When patients reach an age as advanced as the Carlsons, “it’s normally not recommended to do standard screening” for certain cancers, based on life-expectancy statistics, Moore says. The common view is that the longer a patient lives, the lower the value of screening for some cancers.
But that's not the path Moore took with the Carlsons, who both were diagnosed with cancers while under Moore’s care.
“It’s the whole tension of, do we put everyone into the age group, or do we individualize some of these things? I tend to try to individualize if I really think the longevity is there, and so I don’t always stop screening quite as early” as other doctors might, she says.
“In their case, I do think it has been important that they’ve had these diagnosis and treatment, and that is a patient-centered care approach – individualized, personalized medicine.”
So what accounts for their long lives? There’s no magic pill or supplement for that, Moore says.
“It’s good genetics, and strong family connections, and having a reason to get out of bed in the morning. And they’ve probably had pretty good health habits in all the classic ways – they weren’t big smokers or drinkers. They’re not interested in just accepting conditions that happen just because of their age. They like to have improvement and to try things to help them have less of those symptoms.”

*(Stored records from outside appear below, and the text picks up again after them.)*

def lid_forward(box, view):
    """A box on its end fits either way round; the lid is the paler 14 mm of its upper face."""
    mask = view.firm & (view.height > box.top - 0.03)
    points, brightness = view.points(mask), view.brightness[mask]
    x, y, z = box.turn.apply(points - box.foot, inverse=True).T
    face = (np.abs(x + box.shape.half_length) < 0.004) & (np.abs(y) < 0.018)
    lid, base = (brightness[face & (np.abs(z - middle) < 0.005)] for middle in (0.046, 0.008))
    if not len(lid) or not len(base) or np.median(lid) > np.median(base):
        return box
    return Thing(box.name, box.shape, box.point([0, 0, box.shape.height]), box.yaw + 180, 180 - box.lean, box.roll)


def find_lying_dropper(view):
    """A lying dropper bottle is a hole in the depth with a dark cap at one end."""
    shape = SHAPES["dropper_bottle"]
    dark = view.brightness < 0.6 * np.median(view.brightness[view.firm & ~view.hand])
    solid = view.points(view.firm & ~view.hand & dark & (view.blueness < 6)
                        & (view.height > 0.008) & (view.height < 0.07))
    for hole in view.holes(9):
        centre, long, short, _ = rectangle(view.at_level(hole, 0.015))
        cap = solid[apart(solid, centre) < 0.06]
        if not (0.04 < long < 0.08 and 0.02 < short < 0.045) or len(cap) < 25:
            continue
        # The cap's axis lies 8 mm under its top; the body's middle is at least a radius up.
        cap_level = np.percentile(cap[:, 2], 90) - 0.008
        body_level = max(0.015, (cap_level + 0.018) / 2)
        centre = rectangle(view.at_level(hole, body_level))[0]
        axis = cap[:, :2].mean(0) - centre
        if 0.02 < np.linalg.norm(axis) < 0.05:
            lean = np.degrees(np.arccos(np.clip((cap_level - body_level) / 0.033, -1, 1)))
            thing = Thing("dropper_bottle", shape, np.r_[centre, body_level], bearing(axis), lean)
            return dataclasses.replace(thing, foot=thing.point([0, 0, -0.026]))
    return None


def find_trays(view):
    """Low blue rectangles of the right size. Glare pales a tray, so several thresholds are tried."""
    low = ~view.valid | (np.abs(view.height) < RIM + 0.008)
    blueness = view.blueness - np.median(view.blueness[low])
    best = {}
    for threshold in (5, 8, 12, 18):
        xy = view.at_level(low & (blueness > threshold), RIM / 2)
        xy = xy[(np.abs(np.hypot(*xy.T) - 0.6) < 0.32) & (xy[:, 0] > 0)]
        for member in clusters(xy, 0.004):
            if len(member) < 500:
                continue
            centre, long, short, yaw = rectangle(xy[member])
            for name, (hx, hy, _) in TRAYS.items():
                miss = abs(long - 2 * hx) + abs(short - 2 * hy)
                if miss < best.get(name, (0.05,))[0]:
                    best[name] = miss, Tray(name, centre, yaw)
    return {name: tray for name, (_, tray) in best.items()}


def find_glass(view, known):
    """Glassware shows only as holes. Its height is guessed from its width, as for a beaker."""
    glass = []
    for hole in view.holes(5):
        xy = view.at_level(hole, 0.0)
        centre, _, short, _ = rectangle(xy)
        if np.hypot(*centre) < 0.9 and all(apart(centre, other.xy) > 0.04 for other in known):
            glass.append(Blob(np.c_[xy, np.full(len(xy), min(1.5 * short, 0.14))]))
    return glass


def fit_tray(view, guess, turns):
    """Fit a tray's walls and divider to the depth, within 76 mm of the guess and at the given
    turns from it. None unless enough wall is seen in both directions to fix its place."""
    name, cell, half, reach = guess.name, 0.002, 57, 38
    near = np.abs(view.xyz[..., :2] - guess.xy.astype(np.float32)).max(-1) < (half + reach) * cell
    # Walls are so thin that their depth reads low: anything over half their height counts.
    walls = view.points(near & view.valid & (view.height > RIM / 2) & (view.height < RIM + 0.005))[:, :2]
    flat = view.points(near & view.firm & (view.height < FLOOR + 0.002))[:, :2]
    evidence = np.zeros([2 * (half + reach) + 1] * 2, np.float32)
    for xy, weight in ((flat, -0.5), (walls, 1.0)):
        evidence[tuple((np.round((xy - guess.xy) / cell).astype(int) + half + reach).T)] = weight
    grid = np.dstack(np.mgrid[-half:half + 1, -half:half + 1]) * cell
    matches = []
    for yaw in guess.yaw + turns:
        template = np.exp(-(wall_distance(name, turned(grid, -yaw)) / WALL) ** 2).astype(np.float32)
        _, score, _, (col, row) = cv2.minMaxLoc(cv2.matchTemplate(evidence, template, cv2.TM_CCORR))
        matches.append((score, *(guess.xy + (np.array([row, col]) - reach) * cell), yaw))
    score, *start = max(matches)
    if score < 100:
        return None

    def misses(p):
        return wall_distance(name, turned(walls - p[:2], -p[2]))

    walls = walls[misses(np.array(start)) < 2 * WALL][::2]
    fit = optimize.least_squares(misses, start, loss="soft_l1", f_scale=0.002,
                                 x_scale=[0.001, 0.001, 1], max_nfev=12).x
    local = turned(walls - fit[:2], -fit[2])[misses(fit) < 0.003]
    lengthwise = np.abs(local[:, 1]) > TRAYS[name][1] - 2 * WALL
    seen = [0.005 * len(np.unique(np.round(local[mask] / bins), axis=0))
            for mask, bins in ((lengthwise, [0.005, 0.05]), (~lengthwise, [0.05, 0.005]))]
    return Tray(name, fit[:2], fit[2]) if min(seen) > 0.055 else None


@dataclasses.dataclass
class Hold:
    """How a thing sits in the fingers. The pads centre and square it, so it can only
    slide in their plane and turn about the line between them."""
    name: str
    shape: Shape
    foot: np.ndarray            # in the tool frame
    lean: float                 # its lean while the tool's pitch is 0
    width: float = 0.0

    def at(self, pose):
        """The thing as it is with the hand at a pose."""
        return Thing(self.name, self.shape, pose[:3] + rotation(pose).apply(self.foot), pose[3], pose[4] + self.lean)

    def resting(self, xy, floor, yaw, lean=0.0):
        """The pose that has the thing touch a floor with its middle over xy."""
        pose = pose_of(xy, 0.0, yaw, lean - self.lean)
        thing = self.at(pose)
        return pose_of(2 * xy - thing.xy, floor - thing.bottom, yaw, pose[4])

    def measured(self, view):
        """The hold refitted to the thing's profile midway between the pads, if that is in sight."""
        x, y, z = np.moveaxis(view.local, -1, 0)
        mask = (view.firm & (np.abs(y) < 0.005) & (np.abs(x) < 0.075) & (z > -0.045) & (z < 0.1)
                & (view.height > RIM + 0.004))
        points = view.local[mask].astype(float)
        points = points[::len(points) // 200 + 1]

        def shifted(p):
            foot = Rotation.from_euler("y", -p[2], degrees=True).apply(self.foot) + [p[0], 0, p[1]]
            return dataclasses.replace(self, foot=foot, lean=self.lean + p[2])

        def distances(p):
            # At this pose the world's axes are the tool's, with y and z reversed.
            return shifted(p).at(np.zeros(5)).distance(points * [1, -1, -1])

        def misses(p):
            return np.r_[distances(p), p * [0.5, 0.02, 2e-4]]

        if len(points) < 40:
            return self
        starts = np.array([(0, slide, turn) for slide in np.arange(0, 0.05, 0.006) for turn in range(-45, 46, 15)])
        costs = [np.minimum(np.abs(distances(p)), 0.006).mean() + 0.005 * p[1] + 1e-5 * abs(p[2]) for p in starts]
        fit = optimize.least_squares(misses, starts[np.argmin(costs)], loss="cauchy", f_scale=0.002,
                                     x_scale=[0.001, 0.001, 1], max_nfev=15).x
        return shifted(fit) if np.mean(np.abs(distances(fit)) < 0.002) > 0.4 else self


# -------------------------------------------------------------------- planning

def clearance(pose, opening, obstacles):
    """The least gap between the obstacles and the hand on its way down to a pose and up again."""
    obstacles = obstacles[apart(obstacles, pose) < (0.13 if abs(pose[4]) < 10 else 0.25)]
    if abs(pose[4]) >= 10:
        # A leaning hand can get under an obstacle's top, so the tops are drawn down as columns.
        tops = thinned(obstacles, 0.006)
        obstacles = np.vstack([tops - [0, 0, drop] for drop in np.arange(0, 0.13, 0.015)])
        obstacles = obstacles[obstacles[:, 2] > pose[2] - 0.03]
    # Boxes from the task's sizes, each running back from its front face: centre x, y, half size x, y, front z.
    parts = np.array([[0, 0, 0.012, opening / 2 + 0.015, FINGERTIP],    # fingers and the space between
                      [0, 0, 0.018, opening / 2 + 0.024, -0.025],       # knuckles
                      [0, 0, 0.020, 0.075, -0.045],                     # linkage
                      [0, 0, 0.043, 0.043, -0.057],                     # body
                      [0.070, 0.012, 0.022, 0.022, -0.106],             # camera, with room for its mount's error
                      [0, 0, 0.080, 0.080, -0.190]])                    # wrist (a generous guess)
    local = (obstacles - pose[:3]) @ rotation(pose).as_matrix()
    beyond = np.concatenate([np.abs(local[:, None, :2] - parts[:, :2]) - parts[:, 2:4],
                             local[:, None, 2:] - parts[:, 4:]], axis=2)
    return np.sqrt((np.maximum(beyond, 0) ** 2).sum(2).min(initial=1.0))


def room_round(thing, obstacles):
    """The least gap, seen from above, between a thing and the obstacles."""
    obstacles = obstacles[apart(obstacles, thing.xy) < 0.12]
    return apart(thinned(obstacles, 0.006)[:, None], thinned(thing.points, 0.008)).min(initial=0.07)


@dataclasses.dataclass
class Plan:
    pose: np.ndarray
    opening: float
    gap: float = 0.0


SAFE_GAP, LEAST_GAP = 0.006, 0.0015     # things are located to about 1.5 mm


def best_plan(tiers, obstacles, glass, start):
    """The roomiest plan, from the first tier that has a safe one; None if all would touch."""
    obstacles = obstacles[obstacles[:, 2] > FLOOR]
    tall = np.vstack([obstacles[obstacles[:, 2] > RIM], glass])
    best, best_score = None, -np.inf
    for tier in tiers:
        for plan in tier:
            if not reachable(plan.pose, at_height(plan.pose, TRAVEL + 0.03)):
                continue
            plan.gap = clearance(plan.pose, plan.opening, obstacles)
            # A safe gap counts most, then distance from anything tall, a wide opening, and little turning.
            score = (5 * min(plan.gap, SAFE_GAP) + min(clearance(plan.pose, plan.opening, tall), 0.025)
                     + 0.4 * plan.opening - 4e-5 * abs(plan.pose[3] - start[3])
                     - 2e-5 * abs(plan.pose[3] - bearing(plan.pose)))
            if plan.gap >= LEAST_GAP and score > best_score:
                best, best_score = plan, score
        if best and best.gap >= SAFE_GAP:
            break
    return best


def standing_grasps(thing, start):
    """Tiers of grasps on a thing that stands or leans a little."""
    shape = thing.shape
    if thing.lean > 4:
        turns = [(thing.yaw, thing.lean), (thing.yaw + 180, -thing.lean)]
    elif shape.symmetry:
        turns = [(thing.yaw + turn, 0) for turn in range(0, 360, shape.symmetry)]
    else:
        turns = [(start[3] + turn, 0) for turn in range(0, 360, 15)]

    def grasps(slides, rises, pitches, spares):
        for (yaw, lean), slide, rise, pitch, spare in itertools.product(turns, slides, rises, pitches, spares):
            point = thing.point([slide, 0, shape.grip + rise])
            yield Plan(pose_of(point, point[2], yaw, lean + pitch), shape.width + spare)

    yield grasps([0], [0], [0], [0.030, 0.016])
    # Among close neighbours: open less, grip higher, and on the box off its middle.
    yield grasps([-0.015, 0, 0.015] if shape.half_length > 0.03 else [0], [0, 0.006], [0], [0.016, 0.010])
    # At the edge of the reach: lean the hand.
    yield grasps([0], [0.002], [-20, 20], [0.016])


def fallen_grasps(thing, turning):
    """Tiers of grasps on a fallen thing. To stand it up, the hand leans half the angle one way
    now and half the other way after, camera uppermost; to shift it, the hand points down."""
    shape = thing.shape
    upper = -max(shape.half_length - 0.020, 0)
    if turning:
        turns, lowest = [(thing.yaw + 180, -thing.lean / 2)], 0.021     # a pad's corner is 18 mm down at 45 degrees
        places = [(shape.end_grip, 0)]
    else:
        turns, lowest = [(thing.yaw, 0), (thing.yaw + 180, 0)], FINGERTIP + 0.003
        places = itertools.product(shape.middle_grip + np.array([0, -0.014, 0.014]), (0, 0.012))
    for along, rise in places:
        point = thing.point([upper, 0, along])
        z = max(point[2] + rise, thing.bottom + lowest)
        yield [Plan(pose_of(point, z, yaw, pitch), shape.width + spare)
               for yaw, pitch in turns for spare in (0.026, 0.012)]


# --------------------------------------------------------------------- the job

She adds: “As we often see in couples of this length of marriage, they’re determined to stay there for each other. Each of them is determined not to be the first one gone. They’re now going for their 70th wedding anniversary in September; that’s their new goal."
The Carlsons have their own theories about long life.
“Keep moving,” says Chuck. “Stay active. Get off your duff. If you quit moving, pretty soon you can’t move. Just try to behave and stay out of trouble.”
“Agree to disagree,” says Janice with a laugh. They’ve both faced health challenges, she says, “but you don’t sit and worry about it. Help each other and support each other. You kind of want to be there for the spouse. Who knows what tomorrow holds? I pray that we can still be together for a while, anyway.”
Photo at top: Janice and Charles Carlson. Photo: Andy Colwell for the CU Department of Medicine.